Listening is an extremely valuable interpersonal skill. Feeling heard cannot only be validating but it can often be the key to a lasting friendship or happy marriage.
Do people often accuse you of being a poor listener? Or do you pride yourself on your good listening yet others maintain often feeling unheard? Regardless of your current ability to listen, there are certain techniques that expert psychology researcher John Stewart advises in becoming a genuinely good listener.
The first step to becoming a better listener is being aware of your assumptions. When listening to someone we often attempt to mind-read, making assumptions on what that person is thinking and is going to say. Subsequently we tend to only hear and accept information that corroborates those preconceived notions. Making these assumptions is a common, almost hard-wired, human response. Thus, the point is not to rid yourself of all assumptions, but rather to check your assumptions. You can check your assumptions by asking the speaker “so what your saying is …” or “if I heard you correctly, you mean …” and then let the speaker confirm or correct.
The second step is to become genuinely curious. Cultivating a sense of genuine interest in what is being said creates an environment where the person not only feels heard but also where you are able to accurately hear them.
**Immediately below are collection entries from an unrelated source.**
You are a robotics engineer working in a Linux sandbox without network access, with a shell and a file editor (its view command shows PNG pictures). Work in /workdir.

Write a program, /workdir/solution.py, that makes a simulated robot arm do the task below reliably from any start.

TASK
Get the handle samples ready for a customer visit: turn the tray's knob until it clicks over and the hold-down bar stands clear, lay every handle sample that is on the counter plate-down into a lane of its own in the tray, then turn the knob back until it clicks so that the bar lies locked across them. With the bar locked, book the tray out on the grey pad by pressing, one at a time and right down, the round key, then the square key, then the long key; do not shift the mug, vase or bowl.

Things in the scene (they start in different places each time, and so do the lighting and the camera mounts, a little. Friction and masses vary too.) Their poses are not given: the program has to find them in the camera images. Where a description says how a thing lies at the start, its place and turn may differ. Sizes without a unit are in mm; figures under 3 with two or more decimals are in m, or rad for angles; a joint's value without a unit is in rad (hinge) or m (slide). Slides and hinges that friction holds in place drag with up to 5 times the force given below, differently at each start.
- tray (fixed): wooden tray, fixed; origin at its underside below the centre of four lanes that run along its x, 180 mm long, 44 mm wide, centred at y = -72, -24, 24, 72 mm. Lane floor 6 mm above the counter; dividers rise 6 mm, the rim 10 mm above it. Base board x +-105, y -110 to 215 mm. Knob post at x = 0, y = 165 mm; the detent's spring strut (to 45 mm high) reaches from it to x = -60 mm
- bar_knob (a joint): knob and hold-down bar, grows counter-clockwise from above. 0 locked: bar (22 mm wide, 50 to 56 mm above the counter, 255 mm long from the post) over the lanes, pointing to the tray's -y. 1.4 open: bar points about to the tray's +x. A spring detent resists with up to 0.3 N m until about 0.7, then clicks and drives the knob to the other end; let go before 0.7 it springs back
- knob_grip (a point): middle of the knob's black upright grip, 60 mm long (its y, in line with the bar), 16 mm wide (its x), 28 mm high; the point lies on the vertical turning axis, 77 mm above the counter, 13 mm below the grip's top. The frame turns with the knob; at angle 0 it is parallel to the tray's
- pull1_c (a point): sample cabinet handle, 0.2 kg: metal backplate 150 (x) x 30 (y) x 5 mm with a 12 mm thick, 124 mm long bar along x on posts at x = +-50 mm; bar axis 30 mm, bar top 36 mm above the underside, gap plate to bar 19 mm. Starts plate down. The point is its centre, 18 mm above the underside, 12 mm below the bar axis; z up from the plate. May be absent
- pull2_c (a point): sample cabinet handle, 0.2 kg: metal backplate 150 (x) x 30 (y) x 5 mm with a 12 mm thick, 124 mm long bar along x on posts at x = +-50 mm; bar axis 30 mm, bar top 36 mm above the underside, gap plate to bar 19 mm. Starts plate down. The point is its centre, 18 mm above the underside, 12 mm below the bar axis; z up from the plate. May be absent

A good way to achieve this is by asking open-ended questions such as “tell me more about …” or “explain how that felt”. Open-ended questions not only encourage deeper exploration in regard to the speaker, but they also imply that you are an active and interested listener.
The third step is to suspend judgment. When we are listening and hear something we disagree with we often begin to judge and even shut down. This in turn prevents active listening and causes us to miss important messages. The solution to this is allowing the person to speak their entire message without any interruptions. In doing this, you’ll often find that despite some disagreement there is some shared ground to be found.
The fourth and final step is to know your limitations. Becoming a better listener requires genuine curiosity and humility. We are often over tired, rushed, or too stressed to do what it takes to be an active listener. In such instances, there is nothing wrong with saying, “I know this is important and I want to give you my full attention, but unfortunately I am unable to do that right now, so can we talk a bit later?”